Transferring Between Programs

A resident may only transfer once during the urology portion of training and the last two years of residency training must be spent in the same institution. A resident who wishes to transfer must notify the ABU in writing six months in advance of the transfer and copy the current Program Director and Designated Institutional Officer. The Program Director from the recipient program must send a letter to the ABU verifying there is an appropriate residency slot in the program for the resident to fill.

Leaves of Absence

Leaves of absence and vacation may be granted to residents at the discretion of the Program Director consistent with local institutional policy and applicable laws.  Each program may provide vacation leave and family leave (any leave required to care for a family member) for the resident in accordance with institutional policy.  The ABU requires 46 weeks of full-time clinical activity in each of the five years of residency.  However, the 46 weeks may be averaged over the first 3 years of residency, for a total of 138 weeks required in the first 3 years, and over the last 2 years, a total of 92 weeks is required. 
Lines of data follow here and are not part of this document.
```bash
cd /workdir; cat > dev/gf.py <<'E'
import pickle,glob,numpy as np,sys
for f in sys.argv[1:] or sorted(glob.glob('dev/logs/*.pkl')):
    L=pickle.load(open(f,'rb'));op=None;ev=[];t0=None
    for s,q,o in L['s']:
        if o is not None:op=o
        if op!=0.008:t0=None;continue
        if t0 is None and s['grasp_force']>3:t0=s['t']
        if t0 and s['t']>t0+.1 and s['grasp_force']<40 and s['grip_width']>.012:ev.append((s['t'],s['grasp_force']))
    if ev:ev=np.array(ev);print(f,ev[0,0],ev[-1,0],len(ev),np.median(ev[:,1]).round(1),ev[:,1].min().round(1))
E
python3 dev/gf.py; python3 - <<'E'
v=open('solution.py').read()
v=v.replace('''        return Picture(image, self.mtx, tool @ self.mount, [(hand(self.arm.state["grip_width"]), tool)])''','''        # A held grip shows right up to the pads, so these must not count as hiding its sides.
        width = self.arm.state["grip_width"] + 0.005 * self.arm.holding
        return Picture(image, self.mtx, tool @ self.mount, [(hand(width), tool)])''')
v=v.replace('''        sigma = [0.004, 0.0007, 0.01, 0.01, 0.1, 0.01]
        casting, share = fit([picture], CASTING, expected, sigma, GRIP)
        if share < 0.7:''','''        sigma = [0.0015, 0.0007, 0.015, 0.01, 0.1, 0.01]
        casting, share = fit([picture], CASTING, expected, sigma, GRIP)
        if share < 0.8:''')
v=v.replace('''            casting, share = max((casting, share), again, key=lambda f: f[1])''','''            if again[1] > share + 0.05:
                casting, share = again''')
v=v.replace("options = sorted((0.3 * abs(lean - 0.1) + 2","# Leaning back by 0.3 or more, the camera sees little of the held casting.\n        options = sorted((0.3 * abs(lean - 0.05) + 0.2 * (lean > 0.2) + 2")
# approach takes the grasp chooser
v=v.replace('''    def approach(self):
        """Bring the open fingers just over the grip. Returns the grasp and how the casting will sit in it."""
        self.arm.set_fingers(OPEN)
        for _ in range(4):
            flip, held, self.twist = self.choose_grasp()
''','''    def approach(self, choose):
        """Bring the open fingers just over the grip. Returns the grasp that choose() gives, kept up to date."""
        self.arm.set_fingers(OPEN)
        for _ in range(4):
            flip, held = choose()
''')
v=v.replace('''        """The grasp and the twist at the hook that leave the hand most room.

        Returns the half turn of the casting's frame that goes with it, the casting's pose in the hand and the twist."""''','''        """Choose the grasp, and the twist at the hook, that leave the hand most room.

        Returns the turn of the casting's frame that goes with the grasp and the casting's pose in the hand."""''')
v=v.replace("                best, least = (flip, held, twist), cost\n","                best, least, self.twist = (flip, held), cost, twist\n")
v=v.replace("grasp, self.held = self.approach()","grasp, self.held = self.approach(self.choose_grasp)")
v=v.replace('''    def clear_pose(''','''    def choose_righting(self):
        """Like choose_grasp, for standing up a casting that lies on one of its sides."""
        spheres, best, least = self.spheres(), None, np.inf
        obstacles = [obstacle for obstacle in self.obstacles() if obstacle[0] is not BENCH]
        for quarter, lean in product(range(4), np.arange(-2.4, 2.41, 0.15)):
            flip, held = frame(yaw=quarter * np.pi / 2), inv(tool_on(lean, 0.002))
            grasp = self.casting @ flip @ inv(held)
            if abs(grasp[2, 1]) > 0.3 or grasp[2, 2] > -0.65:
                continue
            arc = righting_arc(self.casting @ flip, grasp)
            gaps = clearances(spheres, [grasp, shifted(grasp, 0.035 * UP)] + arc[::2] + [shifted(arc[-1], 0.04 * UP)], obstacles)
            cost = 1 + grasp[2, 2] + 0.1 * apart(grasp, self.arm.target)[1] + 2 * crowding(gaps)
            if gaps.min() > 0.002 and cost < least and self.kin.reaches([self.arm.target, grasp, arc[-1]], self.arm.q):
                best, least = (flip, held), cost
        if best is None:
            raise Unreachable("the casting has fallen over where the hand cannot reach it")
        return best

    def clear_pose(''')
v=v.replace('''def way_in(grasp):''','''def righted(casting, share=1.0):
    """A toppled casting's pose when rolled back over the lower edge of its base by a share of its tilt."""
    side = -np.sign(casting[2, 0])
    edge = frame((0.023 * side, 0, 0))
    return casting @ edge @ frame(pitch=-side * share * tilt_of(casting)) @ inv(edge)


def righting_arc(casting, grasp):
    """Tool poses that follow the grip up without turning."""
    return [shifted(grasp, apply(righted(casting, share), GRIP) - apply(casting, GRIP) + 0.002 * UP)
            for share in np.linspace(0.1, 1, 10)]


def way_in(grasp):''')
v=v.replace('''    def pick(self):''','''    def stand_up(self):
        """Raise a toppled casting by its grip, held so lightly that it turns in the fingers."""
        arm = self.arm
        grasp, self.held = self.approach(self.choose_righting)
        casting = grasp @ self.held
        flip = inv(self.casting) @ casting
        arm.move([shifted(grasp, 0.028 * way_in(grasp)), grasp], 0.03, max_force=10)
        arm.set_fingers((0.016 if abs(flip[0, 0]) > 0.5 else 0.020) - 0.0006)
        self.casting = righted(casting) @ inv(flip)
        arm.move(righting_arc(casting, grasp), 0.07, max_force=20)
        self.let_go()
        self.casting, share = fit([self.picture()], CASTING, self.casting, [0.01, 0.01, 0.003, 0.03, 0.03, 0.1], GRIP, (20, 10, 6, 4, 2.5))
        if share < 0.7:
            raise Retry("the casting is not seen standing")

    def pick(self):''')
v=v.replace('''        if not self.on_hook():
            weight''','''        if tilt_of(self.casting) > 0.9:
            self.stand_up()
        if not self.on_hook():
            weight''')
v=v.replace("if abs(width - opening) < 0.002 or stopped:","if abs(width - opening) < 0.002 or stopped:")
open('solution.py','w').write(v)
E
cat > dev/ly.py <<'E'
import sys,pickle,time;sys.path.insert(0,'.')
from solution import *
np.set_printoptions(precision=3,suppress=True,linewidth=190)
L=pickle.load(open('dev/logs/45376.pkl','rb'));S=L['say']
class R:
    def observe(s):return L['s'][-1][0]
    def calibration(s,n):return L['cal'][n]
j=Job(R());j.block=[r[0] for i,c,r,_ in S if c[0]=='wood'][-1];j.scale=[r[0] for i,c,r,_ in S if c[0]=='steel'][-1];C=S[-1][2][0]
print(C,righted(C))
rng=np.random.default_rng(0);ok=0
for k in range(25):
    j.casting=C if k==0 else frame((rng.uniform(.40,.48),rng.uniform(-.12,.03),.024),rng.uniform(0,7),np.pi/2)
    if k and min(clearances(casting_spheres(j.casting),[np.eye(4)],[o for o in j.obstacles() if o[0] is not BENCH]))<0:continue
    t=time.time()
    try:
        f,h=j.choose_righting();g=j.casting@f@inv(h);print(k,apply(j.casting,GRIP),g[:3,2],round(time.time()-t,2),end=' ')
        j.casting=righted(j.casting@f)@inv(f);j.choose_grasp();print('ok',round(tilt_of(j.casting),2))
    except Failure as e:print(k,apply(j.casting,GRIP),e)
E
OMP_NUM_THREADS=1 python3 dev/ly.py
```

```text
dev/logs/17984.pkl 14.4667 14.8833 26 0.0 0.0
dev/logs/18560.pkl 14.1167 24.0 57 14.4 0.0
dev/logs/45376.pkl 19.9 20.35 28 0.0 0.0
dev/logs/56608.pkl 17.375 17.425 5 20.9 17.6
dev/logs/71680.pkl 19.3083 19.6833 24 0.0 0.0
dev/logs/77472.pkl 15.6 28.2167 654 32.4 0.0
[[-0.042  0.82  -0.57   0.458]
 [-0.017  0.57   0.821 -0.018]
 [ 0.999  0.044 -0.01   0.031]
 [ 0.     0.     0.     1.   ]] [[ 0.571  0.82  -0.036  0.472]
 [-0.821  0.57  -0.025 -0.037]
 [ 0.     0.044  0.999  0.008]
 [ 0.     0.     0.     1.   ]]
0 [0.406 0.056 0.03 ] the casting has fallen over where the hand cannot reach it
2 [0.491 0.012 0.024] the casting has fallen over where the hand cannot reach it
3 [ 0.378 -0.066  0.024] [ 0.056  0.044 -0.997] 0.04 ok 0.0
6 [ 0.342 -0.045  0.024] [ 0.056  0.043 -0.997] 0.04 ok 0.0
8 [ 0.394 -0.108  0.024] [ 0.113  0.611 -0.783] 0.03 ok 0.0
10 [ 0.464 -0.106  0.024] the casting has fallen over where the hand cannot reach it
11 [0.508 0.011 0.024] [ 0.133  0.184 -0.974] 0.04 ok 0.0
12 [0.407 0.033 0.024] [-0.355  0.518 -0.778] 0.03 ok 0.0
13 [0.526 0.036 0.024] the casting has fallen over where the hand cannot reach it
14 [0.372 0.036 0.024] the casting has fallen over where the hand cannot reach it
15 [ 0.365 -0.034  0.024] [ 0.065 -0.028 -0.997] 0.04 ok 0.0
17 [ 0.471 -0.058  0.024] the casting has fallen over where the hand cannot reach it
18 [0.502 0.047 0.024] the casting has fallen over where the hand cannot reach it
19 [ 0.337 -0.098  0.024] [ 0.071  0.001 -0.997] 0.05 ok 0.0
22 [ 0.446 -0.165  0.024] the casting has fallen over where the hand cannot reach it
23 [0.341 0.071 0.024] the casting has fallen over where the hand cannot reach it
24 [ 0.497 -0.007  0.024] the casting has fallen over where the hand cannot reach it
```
Vacation or various other leave may not be accumulated to reduce the total training requirement. Should circumstances occur which keep a resident from working the required 138 weeks the first 3 years and 92 weeks the last 2 years, the Program Director must submit a request to the ABU for a variance of the current policy or a plan outlining how the training deficit will be rectified.  In certain cases an extension of the residency training may be required.

This policy is not retroactive and does not apply to leave taken prior to the 2021-2022 academic year.

Ninety-two (92) weeks of training is required for two-year fellowships, without the need to request a variance or submit a plan for making up a training deficit. 

Leave for educational/scientific conferences are at the discretion of the Program Director.